Author, baker, sunrise chaser

10 thoughts

  1. I think when you step into a Baz Lurhman production you should expect just that. But as a fan of the book (I recently re-read it in preparation to see the film) I can see why critics and the like could be harsh. However, I haven’t see it yet, hoping to this weekend, but I do expect it to be over-the-top but I also hope that the essence of the story isn’t lost either! And you’re not a bad critic, just a real life one!

    1. Thanks Jodi. I deliberately didn’t re-read the book- I wanted to be able to separate the 2- if that makes any sort of sense. The book has a gorgeous subtlety & the movie is gloriously overwhelming. I hope you enjoy it too…

  2. I really enjoyed the Great Gatsby. I think he portrayed the essence of the story rather well, though it’s been 20 years, I will admit, since I last read it. Di Caprio is always excellent of course. It’s not, perhaps, the usual movie goers fare, but I loved it too.

  3. OK you’ve convinced me I must catch it at the cinema, Baz Lurhman movies just are not good as videos, I loved Australia and Moulin Rouge for their larger than life portrayals. Not to mention Hugh Jackman. I think you make a great movie critic

    1. hello, you’re a Pisces- you should love it 🙂 BTW I haven’t commented much, but loving your Tassie posts….

  4. Style over substance is fine, if you know what you are in for, I say. I’m going to go, I’m probably going to hate it. But you have to see it, don’t you? And for the style, in 3D at the cinema…I never listen to the critics. I have my own standards and half the time the critics don’t know what they’re talking about 😉

  5. I’m keen to see it. I was to go with friends this week to a fund raising showing but it was only in 2D and given that Baz’s stuff is usually visually decadent I want to see the 3D version.

    As a critic, I find it hard to be negative. I’ve been doing some write ups in my Fraser Coasting blog and find that I try to balance the bad with the good. A friend who also contributes to that blog recently did a restaurant review which was quite negative and I felt bad for the manager (who I know). I would have ended it on a positive note, whereas my friend didn’t.
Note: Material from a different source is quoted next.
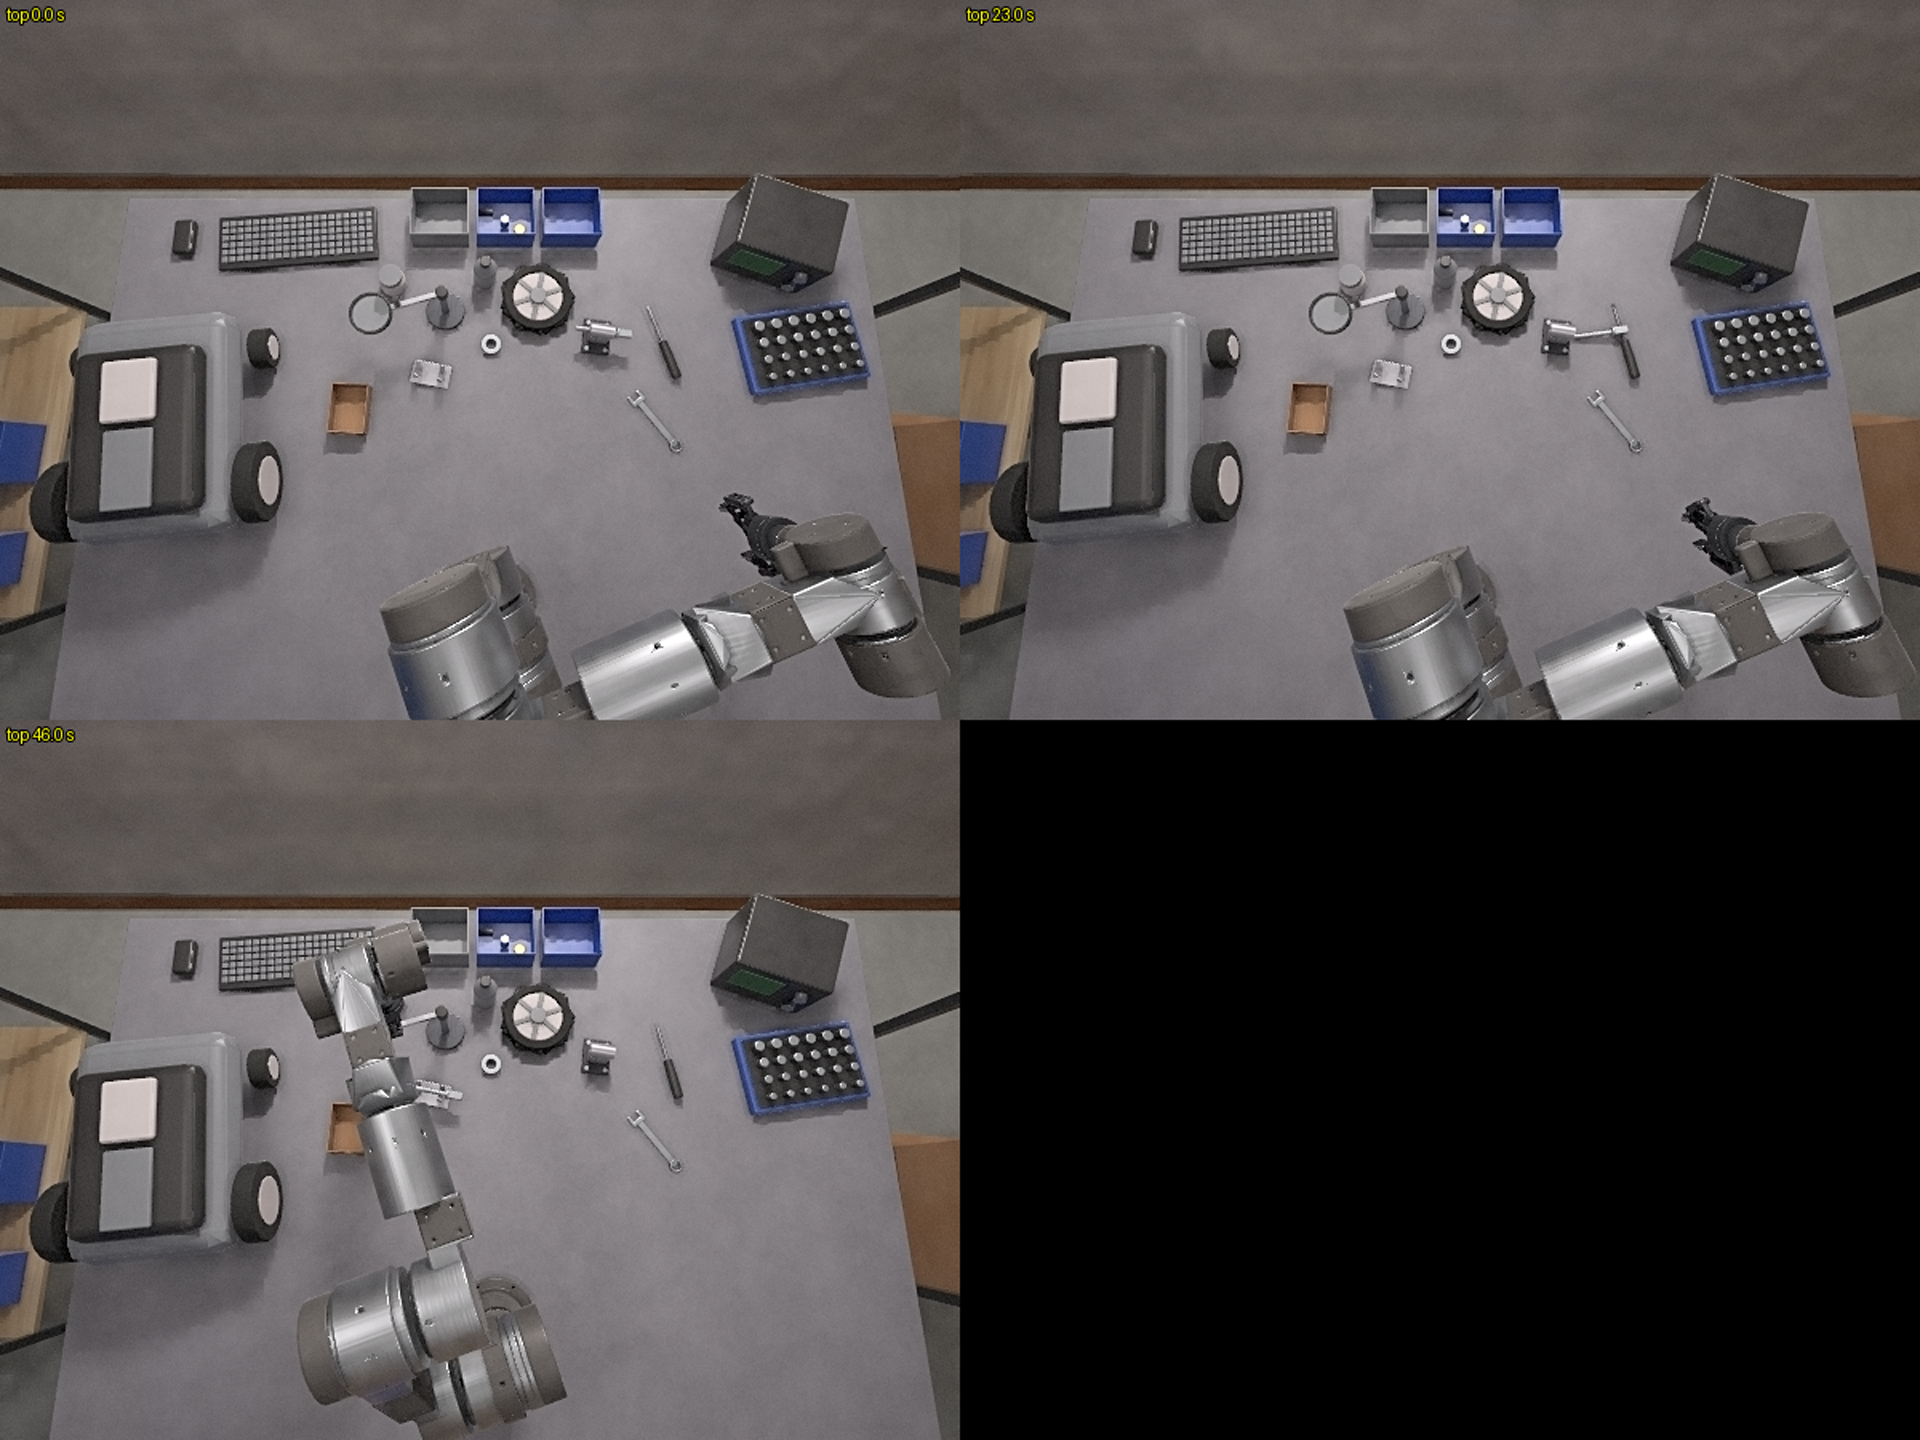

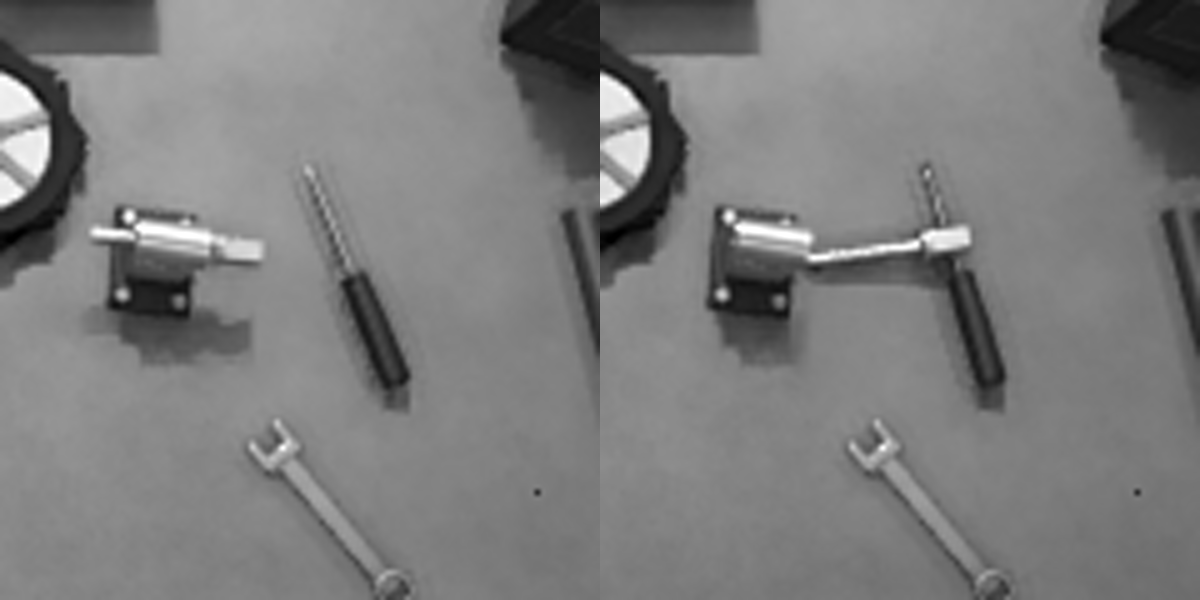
Of course it was her review and I couldn’t change it… but still…

    1. I’m the same. My mum always says if you have nothing nice to say, don’t say anything at all- & I’m like that with reviews. If I didn’t like it, I won’t talk about it.

  6. I don’t normally enjoy the critically acclaimed movies either – I’d rather be entertained than intellectually challenged by a movie. You should definitely do more reviews, I’d read them! And a belated thank you too for linking up last week – I obviously had a shocker and missed the last 4 linkers – sorry!